PoPville has established itself as Washington’s leading platform for anonymous white property owners to embarrass themselves, but it’s not without its critics. So many in fact, that criticism of the neighborhood blog and its princely proprietor, Dan Silverman, has become its own local genre, with salvos shot across several mediums. Let’s rank them! After all, as the Simpson’s line goes: It’s very easy to criticize. Fun, too!

 

13  Make a Dan Silverman sticker that says Duke of Douche and slap it on the front of a stop sign in Bloomingdale

It’s not the most clever approach, and Stuck in DC doesn’t endorse slapping street stickers to the front of signs, but you have to give these “cool kids” some credit, because they really got under the Prince’s skin.  

 

12  Write something critical in the PoPville comments section

Ha! Good luck. Silverman is the city’s sultan of censorship, famed for deleting any comments that don’t jibe with his enthusiastic views of the city and its changes. And he has the trigger-happiest banhammer in town. Making a critical comment on PoPville is like slapping a Duke of Douche sticker on a sign in the Golden Triangle; it’s going to get removed before anyone knows it was there.

 

11  Tweet a particularly PoPpy PoPville post with the caption “Peak PoPville”

Repeat as necessary.

 

10  Showcase various ways of criticizing PoPville

Oooo, meta.

 

9  Start a column where you point out every PoPville post that wouldn’t be if a phone call had just been made

It’s not too late! So long as there’s scuttlebutt, this is a good idea. I mean, Joe’s Crab Shack, John’s Snow Crab, whatever, it’s going to be a crab place, okay?

 

8  Vote with your mouse and just stop going to PoPville

That’s hard though. How else are you going to stay one step ahead of the Chinese terrorist cell lurking in your local movie theater?

 

7  Tweet this

 

6  Play on the name Prince of Petworth

We’re fans of Knave of North Cleveland Park, but the best part of this feature is the Freedian lead in: Dan Silverman, the author of popular restaurant-evangelizing and pet-photo-collecting blog PoPville

 

5  Write a think piece about the commenters

And use it as a vehicle to insert subtly scathing lines like: PoPville’s publisher, Dan Silverman, rarely adds his own editorial voice to his voluminous posts, whether they concern flashy retail openings or grim reminders of urban life. Also to pimp the Prince for decamping to a neighborhood west of Rock Creek Park.

 

4  Dear PooPvillainville, Should I call 311, 911, or wage a relentless campaign of poop jokes and abstruse memes across multiple online mediums for years and years?

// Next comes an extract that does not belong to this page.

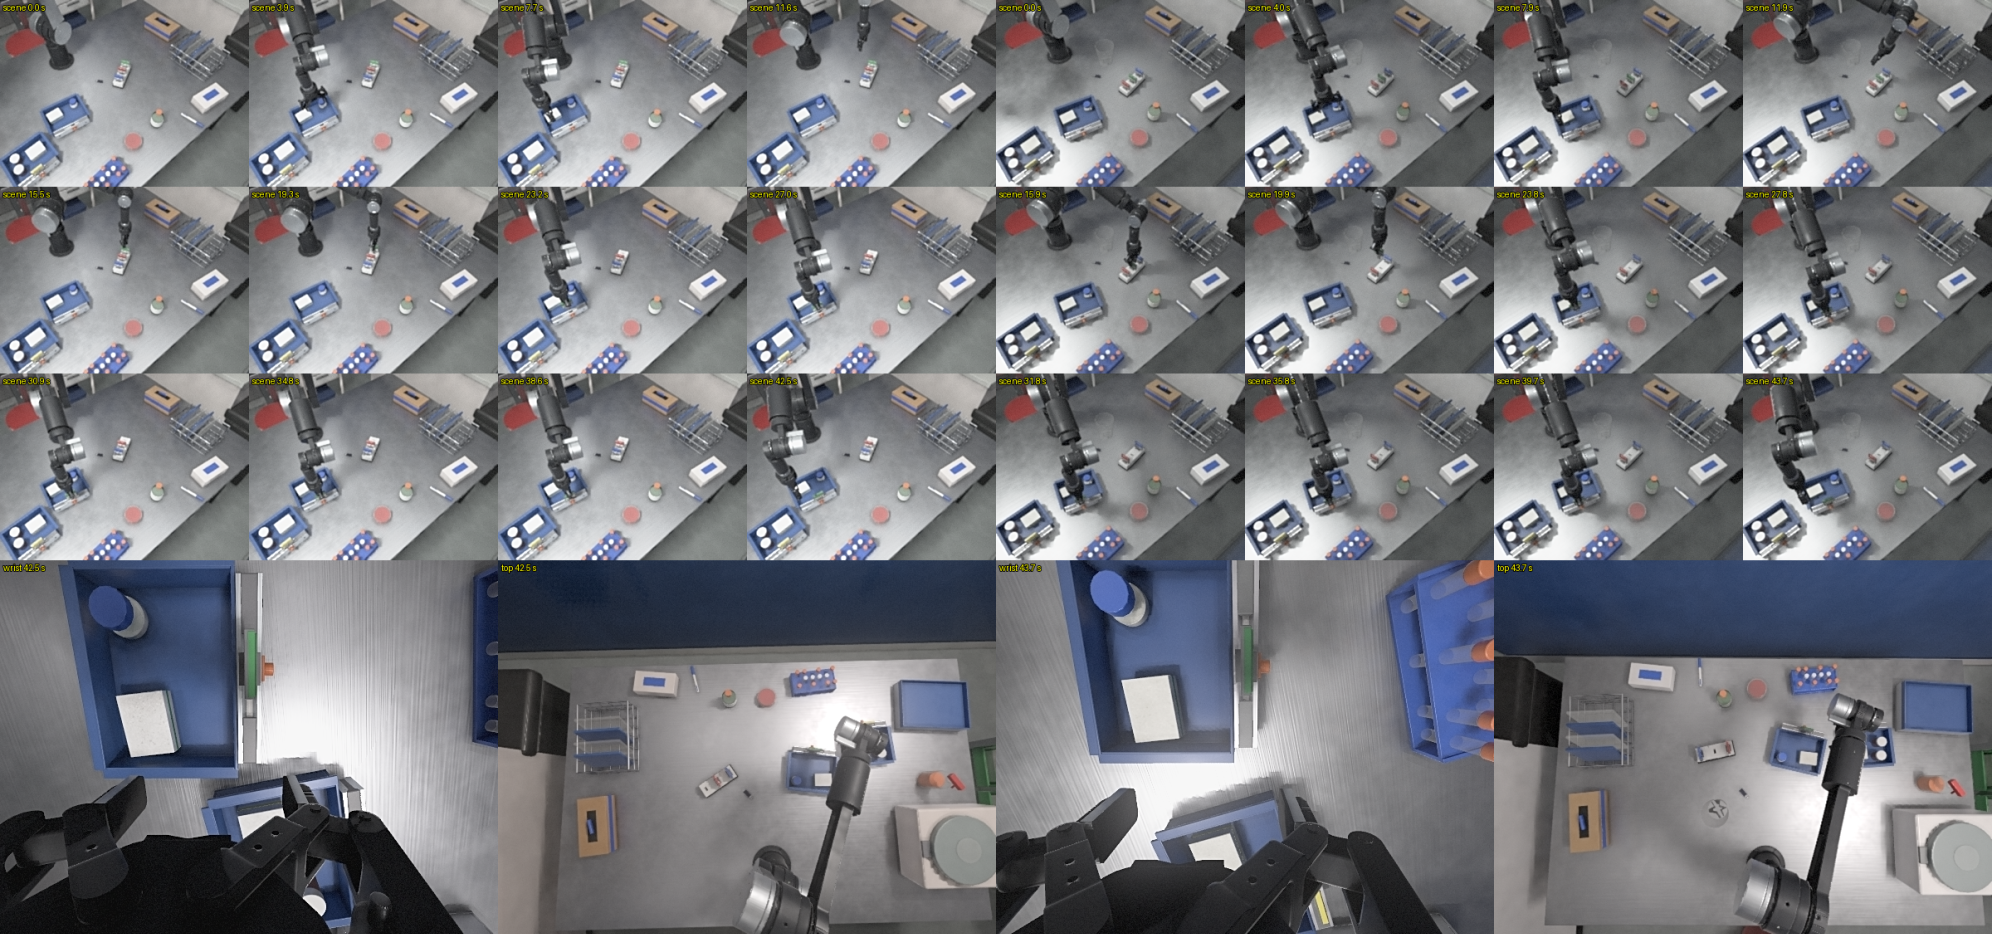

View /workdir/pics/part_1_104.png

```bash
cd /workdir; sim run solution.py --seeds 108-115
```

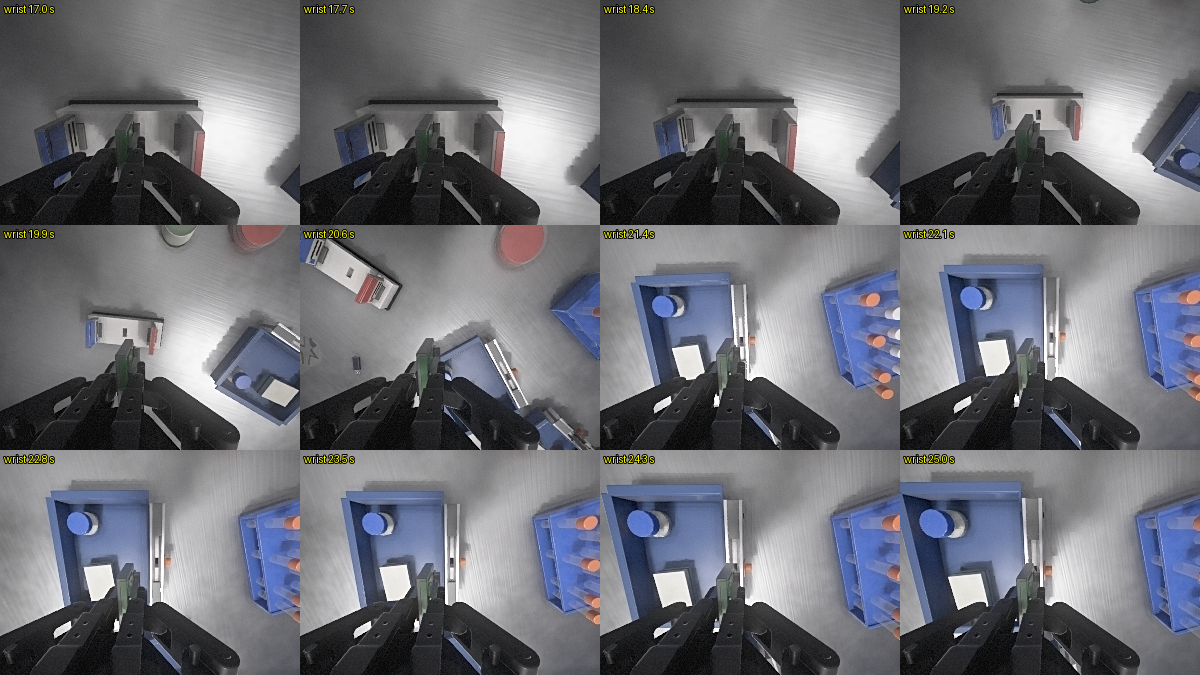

You’re doing the lord’s work, monkeyrotica.

 

3  Report on PoPville

Use your well-established local column or your position as a Washington-Area-Blog-Editor to cover PoPville’s instant reader classics like they’re real news.

 

2  Create your own neighborhood blog parodying PoPville’s urban inanity, then transition into a real site that displays greater journalistic integrity than your subject

RIP Titan of Trinidad

 

1  Record a rock n’ roll song

There was never any doubt about #1. Jack on Fire’s PoPville slam piece, Gotta Get That Silver, Man, is high local art, at once a scathing critique of PoPville’s racist and classist overtones and a catchy-as-fuck rock song with killer riffs. It’s two and a half dancy minutes of compact hate and I can’t get it out of my head.

Good shit:

Thinks he’s a prince
but he’s a jester
for realty kings
and their investors
a cheerleader of displacement
a ringmaster of desk top racists

And:

Welcome to the beautiful life
but only if you can pay the price
and if you cant, well so long
today you’re home
tomorrow you’re gone!

Jack on Fire’s forthcoming album WE SASS YOU SHAKE YR ASS is available December 4. I can’t wait.